Vamos ser sinceros: quando vemos um tênis Nike com o nome de um atleta, raramente pensamos no processo complexo que existe por trás daquela parceria. Não é só um contrato comercial ou uma estratégia de marketing qualquer – é um universo inteiro de decisões calculadas.
Quando a Nike “assinou” Kyrie Irving, eles não estavam apenas licenciando um corpo atlético. A escolha foi uma combinação deliberada de fatores econômicos, culturais, narrativos e até neurológicos. É fascinante, não é?
Neste ensaio, vou desvendar esse “segredo” em dez partes interconectadas. Vamos falar sobre como atletas são selecionados, como o significado é transferido de uma pessoa para um produto, e como essas colaborações moldam nossa cultura. Kyrie Irving será nosso estudo de caso principal – um exemplo perfeito de como essas parcerias funcionam no mundo contemporâneo.
As parcerias entre marcas esportivas e atletas vão muito além de meras transações comerciais e marketing superficial, revelando uma complexa interação de economia da atenção, engenharia cultural, ciência do comportamento e políticas de significado. A Nike, líder incontestável da indústria, exemplifica essa profundidade através de escolhas estratégicas como a de Kyrie Irving. Esta decisão, longe de ser um simples contrato de licenciamento de imagem, representa uma orquestração intencional de sinais de mercado, capital cultural, narrativa pessoal, dinamismo geracional e mecanismos cognitivos que moldam as percepções e decisões do consumidor.
Este ensaio busca desvendar o “segredo” por trás dessas colaborações bem-sucedidas, apresentando dez argumentos interligados que, juntos, oferecem uma compreensão holística:
A Nike seleciona atletas com base em seu alinhamento de valores, trajetória e arquétipo cultural, como exemplificado por Kyrie Irving. Há uma transferência de atributos positivos do atleta para o produto, cocriação no design, microtargeting geracional e integração estratégica em toda a cadeia de valor. Cada colaboração é uma narrativa inspiradora (como a de Kyrie Irving) e um investimento calculado que gera prova social e impulsiona a demanda. A gestão ética é fundamental, e o futuro aponta para colaborações ainda mais personalizadas e tecnológicas, incorporando metaverso e NFTs.
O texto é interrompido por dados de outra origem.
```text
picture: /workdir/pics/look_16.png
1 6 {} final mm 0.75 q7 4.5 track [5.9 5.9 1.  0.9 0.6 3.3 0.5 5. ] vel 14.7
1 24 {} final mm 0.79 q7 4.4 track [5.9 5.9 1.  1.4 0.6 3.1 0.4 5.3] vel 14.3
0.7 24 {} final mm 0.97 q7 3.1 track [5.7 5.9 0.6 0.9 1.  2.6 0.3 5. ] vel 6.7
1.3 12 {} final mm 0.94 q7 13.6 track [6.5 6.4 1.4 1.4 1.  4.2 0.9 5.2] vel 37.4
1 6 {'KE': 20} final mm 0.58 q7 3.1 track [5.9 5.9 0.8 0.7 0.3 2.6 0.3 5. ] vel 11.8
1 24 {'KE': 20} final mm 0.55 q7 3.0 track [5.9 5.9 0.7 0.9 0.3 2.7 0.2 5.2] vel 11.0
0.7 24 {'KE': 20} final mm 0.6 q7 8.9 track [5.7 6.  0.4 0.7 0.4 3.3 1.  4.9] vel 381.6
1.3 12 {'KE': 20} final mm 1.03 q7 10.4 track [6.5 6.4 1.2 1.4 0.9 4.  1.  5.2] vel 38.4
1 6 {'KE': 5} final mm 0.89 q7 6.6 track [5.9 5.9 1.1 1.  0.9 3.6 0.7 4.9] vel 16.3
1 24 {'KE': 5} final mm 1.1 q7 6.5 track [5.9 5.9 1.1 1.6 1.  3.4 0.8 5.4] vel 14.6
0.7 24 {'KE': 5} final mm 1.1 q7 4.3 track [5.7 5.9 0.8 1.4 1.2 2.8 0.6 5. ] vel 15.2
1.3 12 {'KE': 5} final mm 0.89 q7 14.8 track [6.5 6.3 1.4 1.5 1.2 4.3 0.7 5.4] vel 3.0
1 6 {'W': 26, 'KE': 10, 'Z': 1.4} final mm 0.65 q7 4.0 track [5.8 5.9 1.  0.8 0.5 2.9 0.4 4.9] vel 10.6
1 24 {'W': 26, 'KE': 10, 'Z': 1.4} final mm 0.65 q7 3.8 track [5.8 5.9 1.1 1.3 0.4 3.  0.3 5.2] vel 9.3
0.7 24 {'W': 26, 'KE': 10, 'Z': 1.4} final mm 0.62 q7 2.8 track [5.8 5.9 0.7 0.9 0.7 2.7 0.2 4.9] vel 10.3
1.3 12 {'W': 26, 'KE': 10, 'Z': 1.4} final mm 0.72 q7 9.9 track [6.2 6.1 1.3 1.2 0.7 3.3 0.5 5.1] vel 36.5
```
Cada seção interliga a teoria subjacente ao caso prático de Kyrie Irving, demonstrando como marcas e atletas não apenas vendem produtos, mas cocriam objetos culturais (como tênis) que funcionam simultaneamente como bens simbólicos – carregados de significado, identidade e aspiração – e como mercadorias tangíveis no mercado global. Essa complexidade é o verdadeiro “segredo” por trás do sucesso duradouro das colaborações da Nike.
Prontos para essa viagem? Vamos lá!
Seleção como pesquisa etnográfica: além do desempenho
A seleção de um atleta para parceria hoje vai muito além do que acontece em quadra. Nike e concorrentes realizam pesquisas que se assemelham a etnografias comerciais: observam comportamentos, conversas e repertórios estéticos nas redes, nas ruas e entre jovens consumidores. A narrativa de Kyrie Irving sobre testes com grupos de crianças e jovens (quem acha Kyrie “legenda”? o que “chega” a uma turma de 7 anos?) aponta para um procedimento clássico de “meaning extraction” — extrair o significado cultural que um atleta evoca (McCracken). A pesquisa aqui se aproxima de antropologia aplicada: colecionam reações, memórias afetivas, termos e imagens que servem para calibrar design, cor, storytelling e preço (McCracken 1989).
Transferência de significado: da pessoa ao produto
Grant McCracken introduziu a ideia do “meaning transfer”: celebridades carregam valores que as marcas podem transferir para produtos por meio de associação. A Nike não compra apenas uma habilidade física; compra um capital simbólico: estilo, rebeldia, autenticidade ou autoridade técnica. Esse processo é essencial para entender por que Kyrie, cuja narrativa pública mistura destreza técnica, controvérsia e uma estética “criativa”, se tornou uma boa “porta” para determinados significados que a Nike deseja ativar. O tênis passa a ser, sempre, uma mídia de sentido — e não só um item de desempenho (McCracken 1989).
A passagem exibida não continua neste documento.